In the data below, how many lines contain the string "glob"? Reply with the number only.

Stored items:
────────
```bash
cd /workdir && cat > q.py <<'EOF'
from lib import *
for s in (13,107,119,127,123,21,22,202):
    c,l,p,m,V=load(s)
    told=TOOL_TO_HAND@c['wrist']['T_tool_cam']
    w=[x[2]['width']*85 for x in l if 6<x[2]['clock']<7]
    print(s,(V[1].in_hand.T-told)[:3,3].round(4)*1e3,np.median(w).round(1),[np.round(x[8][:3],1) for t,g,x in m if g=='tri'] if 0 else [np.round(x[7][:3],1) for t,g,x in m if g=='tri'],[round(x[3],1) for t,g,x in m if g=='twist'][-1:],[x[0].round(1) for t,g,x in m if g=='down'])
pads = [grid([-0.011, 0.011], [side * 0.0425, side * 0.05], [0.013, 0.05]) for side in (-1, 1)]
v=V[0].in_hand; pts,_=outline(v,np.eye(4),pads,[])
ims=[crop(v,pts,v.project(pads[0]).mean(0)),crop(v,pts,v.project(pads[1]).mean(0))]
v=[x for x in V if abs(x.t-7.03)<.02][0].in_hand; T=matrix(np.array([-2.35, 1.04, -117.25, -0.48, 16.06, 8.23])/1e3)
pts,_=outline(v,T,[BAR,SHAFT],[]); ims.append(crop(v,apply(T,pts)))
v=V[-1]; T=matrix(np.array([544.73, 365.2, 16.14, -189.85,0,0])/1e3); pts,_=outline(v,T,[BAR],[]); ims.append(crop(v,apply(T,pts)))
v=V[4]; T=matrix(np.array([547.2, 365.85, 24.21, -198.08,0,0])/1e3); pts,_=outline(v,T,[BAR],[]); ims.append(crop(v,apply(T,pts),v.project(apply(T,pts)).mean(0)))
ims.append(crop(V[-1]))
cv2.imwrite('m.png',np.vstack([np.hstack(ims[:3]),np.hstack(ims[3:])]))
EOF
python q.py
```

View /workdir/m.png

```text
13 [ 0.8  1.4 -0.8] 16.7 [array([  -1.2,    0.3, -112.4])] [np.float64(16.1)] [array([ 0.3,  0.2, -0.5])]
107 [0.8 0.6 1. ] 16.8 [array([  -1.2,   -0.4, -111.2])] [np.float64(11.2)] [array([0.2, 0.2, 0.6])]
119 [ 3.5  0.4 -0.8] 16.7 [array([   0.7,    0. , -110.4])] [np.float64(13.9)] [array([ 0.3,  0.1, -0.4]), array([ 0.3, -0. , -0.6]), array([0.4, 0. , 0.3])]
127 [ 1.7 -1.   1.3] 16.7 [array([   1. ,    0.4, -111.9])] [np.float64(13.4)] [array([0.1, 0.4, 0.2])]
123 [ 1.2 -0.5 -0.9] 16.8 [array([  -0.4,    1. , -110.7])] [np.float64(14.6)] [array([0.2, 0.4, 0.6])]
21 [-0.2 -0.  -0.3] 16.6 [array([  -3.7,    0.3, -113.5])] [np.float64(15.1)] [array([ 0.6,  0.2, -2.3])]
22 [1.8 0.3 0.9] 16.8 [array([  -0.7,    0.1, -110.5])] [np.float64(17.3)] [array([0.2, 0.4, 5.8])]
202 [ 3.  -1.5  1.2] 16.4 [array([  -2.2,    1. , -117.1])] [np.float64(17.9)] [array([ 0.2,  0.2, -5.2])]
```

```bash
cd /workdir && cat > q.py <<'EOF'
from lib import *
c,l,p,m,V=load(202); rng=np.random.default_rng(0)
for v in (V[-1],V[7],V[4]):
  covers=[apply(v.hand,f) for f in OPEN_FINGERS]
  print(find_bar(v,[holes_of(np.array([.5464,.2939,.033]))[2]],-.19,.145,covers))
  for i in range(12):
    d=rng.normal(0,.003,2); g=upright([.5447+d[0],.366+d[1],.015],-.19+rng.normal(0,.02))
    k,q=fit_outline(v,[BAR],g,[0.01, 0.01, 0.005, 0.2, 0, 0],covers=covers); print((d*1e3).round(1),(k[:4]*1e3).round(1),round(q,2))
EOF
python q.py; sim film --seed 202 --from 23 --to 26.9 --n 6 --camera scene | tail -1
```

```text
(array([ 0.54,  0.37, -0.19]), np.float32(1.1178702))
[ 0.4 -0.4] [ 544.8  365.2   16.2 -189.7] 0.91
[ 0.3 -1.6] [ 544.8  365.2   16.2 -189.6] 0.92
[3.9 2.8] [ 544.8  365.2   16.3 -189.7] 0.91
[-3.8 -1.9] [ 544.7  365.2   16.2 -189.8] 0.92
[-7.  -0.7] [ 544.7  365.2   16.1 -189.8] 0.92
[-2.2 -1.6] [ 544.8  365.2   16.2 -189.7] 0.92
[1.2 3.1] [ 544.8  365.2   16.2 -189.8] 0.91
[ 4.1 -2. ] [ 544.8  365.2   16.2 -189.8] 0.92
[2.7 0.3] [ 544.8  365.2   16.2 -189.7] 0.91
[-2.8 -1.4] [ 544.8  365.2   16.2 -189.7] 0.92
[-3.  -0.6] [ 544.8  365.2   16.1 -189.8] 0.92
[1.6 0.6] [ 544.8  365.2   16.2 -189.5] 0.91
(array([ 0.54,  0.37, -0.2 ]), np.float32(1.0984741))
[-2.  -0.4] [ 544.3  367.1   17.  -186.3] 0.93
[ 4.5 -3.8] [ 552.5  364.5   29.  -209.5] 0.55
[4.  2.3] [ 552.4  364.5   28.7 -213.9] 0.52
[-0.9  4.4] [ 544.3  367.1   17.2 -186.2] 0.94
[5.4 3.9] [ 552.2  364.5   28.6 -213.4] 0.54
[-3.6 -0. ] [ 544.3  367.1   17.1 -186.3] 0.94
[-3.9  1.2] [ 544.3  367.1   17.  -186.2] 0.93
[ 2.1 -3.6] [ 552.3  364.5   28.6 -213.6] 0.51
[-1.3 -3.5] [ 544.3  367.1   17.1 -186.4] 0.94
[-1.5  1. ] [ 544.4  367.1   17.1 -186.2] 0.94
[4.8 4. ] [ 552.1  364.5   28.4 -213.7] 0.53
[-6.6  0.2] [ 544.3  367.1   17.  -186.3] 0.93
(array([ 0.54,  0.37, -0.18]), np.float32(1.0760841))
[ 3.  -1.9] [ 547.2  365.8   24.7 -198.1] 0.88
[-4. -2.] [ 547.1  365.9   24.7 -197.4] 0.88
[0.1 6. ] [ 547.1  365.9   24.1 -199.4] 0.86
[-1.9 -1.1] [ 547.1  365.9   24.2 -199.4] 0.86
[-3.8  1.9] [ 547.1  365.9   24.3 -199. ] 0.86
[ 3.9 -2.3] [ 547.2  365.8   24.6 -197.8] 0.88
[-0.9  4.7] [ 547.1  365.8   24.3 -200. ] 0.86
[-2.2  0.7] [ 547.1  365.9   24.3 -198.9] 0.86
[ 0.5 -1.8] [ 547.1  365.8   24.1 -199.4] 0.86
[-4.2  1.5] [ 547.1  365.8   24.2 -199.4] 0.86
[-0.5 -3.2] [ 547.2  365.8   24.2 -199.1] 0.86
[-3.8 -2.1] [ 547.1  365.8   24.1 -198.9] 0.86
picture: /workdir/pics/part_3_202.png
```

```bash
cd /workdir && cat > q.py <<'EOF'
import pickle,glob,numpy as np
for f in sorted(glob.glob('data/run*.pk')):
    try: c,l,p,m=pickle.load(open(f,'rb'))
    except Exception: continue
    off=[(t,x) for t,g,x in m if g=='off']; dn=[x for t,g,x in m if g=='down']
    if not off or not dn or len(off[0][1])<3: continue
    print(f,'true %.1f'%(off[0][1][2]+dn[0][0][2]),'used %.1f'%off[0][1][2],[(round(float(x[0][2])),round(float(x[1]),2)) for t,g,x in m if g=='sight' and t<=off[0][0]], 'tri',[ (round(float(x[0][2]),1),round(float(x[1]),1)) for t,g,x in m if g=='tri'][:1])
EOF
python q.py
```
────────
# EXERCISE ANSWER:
2